In South America, Mercosur has been established. It has a domestic market of
around 290 million people, and a GDP of around $ 4 trillion. In
South-East Asia, ASEAN has a domestic market of 625 million people,
and a GDP of $ 2.8 trillion.
Some of the
world's fastest growing economies today are in developing sub-Saharan
Africa. Ethiopia, for example, grew in 2014/15 by more than 10%, and
it has grown by around that amount for the last decade, other than
for 2008, when it grew at 8.8%, and 2011, when it grew at 8.7%. Along
with it have arisen a number of African economic blocs.
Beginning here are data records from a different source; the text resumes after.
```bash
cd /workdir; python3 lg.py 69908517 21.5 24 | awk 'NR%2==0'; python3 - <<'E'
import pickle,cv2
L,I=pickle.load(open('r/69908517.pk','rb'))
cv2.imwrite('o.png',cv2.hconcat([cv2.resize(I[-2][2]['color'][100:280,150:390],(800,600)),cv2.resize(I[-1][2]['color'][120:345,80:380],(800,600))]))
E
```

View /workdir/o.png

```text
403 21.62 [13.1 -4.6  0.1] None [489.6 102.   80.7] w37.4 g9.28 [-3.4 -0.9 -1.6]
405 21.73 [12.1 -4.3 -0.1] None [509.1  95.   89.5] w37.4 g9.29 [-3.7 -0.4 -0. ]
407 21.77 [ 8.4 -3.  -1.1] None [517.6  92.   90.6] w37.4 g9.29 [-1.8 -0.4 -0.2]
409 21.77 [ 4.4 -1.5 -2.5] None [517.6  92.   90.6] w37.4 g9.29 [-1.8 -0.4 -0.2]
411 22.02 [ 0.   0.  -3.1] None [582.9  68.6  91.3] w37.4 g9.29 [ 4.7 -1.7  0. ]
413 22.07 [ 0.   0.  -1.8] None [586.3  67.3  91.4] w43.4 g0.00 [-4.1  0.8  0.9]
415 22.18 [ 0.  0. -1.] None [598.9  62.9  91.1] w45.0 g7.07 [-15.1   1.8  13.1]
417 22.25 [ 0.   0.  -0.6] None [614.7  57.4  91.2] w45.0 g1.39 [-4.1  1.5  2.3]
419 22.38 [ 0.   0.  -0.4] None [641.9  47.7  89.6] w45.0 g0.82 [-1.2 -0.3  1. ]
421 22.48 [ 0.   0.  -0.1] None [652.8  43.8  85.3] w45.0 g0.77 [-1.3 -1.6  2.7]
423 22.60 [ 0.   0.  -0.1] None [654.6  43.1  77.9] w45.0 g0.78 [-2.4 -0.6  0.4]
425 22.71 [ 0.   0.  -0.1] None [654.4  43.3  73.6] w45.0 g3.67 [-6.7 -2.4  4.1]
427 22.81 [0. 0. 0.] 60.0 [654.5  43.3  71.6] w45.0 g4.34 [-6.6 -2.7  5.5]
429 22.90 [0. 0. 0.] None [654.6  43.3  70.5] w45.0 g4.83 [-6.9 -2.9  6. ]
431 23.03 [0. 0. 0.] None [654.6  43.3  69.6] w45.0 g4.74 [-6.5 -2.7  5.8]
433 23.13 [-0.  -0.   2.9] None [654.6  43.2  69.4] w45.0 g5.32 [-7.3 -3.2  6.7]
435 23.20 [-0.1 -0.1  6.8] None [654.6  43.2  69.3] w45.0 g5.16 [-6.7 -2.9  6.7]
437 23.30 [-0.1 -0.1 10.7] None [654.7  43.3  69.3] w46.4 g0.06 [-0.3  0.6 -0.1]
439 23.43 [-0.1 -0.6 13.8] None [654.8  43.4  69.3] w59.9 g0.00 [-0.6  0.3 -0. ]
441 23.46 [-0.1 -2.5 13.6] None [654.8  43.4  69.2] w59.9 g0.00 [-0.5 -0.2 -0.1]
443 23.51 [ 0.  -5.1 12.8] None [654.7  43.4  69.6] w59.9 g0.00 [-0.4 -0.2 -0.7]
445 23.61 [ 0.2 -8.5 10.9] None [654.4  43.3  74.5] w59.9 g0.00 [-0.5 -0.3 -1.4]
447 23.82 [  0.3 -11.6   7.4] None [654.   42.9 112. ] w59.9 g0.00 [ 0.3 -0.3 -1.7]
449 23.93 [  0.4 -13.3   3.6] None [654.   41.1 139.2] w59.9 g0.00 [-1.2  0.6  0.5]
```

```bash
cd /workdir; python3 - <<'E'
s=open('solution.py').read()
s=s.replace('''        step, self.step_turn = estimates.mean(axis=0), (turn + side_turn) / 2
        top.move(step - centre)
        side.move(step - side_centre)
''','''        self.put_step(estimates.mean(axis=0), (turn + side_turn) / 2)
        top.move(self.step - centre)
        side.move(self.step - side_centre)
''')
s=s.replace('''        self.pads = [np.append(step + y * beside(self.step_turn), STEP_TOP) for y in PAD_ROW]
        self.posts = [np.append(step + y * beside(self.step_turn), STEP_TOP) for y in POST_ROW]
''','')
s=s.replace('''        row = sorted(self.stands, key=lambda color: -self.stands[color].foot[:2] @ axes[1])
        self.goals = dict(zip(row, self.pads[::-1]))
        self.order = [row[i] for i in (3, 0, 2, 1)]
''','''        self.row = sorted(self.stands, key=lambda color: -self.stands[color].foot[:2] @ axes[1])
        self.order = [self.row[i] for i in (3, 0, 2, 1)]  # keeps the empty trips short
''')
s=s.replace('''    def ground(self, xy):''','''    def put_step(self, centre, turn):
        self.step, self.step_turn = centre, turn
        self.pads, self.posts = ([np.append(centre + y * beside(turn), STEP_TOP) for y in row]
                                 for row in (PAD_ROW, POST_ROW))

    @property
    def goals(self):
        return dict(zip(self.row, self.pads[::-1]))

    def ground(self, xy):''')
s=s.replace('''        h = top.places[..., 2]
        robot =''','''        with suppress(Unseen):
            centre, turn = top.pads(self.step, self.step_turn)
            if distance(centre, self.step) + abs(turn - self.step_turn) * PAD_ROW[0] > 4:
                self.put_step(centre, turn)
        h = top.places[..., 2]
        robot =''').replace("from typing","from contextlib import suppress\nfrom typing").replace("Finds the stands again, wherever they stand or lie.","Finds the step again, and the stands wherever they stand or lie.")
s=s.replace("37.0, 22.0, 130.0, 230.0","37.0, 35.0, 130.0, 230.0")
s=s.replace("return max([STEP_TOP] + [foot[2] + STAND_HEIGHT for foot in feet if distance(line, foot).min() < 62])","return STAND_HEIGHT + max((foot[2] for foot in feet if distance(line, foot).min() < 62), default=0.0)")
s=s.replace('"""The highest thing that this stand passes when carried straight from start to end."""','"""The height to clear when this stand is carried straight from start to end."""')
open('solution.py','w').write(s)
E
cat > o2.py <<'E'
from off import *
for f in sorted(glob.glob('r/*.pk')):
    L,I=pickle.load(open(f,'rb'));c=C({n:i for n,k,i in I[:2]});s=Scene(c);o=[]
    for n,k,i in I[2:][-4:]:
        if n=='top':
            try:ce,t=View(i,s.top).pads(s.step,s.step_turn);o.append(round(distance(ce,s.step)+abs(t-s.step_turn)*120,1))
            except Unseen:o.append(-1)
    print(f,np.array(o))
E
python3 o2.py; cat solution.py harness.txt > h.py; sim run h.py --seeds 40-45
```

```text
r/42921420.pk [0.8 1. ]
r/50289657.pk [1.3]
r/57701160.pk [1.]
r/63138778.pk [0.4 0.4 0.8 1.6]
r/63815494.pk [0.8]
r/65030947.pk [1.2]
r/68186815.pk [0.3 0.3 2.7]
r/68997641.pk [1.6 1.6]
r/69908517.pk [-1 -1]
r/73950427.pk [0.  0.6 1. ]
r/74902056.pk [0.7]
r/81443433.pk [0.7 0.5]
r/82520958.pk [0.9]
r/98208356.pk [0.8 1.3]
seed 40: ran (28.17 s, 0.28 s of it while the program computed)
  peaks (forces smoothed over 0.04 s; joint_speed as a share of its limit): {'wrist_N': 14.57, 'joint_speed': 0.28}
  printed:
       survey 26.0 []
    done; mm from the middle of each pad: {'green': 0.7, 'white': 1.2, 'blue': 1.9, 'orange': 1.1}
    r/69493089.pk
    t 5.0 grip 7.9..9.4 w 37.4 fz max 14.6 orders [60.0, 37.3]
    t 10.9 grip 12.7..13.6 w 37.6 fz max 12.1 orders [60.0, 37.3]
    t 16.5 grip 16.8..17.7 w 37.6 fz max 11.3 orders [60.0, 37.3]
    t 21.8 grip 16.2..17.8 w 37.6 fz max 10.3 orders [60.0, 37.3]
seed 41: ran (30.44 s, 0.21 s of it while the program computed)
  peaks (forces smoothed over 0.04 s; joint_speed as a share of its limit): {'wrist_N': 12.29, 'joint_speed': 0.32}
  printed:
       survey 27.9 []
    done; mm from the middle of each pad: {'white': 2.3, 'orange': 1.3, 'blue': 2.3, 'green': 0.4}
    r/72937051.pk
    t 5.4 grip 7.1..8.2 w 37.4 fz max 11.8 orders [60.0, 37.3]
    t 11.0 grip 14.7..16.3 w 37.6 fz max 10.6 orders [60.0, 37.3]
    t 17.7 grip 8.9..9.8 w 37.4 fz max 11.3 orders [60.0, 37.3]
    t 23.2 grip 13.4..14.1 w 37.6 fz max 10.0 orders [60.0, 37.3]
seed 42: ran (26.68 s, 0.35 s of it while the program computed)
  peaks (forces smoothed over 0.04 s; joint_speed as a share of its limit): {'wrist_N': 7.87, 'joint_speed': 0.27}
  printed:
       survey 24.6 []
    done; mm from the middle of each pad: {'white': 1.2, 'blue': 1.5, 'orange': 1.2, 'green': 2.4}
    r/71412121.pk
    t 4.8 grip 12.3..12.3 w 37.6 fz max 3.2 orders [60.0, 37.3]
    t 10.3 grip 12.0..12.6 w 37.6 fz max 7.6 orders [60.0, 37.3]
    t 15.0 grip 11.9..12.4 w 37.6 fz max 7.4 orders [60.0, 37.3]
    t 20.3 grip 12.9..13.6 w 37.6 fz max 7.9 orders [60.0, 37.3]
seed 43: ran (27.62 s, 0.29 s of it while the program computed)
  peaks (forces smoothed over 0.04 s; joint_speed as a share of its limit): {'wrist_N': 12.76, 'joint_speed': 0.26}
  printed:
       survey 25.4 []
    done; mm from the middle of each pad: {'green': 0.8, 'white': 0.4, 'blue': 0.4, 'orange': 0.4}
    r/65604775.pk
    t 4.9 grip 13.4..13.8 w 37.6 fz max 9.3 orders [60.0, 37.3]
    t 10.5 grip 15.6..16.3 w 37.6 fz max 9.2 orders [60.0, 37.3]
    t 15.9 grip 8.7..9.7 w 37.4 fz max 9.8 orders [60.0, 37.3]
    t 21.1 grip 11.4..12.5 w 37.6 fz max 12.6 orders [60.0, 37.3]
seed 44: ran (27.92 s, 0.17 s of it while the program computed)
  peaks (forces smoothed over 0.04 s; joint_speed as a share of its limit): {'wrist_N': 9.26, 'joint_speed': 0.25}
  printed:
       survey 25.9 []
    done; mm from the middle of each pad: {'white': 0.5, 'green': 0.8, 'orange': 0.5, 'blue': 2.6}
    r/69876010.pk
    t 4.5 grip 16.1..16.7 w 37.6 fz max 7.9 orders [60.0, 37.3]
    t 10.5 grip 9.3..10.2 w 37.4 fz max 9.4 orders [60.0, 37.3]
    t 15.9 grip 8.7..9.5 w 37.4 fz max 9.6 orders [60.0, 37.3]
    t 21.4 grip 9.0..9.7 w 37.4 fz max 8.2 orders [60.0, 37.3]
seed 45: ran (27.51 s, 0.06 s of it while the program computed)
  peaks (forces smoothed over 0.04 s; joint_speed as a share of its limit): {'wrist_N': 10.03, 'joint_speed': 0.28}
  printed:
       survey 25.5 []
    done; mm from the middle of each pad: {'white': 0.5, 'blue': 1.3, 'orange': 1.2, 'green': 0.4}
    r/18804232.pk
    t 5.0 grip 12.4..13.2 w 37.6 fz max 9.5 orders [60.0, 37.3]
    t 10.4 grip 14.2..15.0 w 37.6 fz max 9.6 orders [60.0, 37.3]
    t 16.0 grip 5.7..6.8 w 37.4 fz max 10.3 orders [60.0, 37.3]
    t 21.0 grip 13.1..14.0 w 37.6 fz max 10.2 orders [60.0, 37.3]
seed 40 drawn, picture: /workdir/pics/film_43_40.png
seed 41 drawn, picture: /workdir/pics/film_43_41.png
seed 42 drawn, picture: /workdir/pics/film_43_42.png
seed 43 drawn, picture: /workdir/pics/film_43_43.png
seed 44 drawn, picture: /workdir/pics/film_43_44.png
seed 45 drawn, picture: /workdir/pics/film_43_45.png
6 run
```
The
Organisation of African Unity aims at establishing something akin to
the EU, across Africa by 2030, which is probably an ambitious target,
but it indicates the direction of travel for global economies, and it
is a direction of travel that the Brexiteers are moving in the
opposite way from.
So, the
Brexiteers talk about the UK as the world's fifth largest economy is
entirely misleading because it fails to take into consideration the
actual relative strength of the UK economy not only compared with its
main competitors, and with the direction of travel of these different
economies, but more importantly, it fails to recognise that a UK
economy standing on its own, would not be competing with these other
various economies as individual national economies, but as economies
which are themselves integrated into larger economic blocs.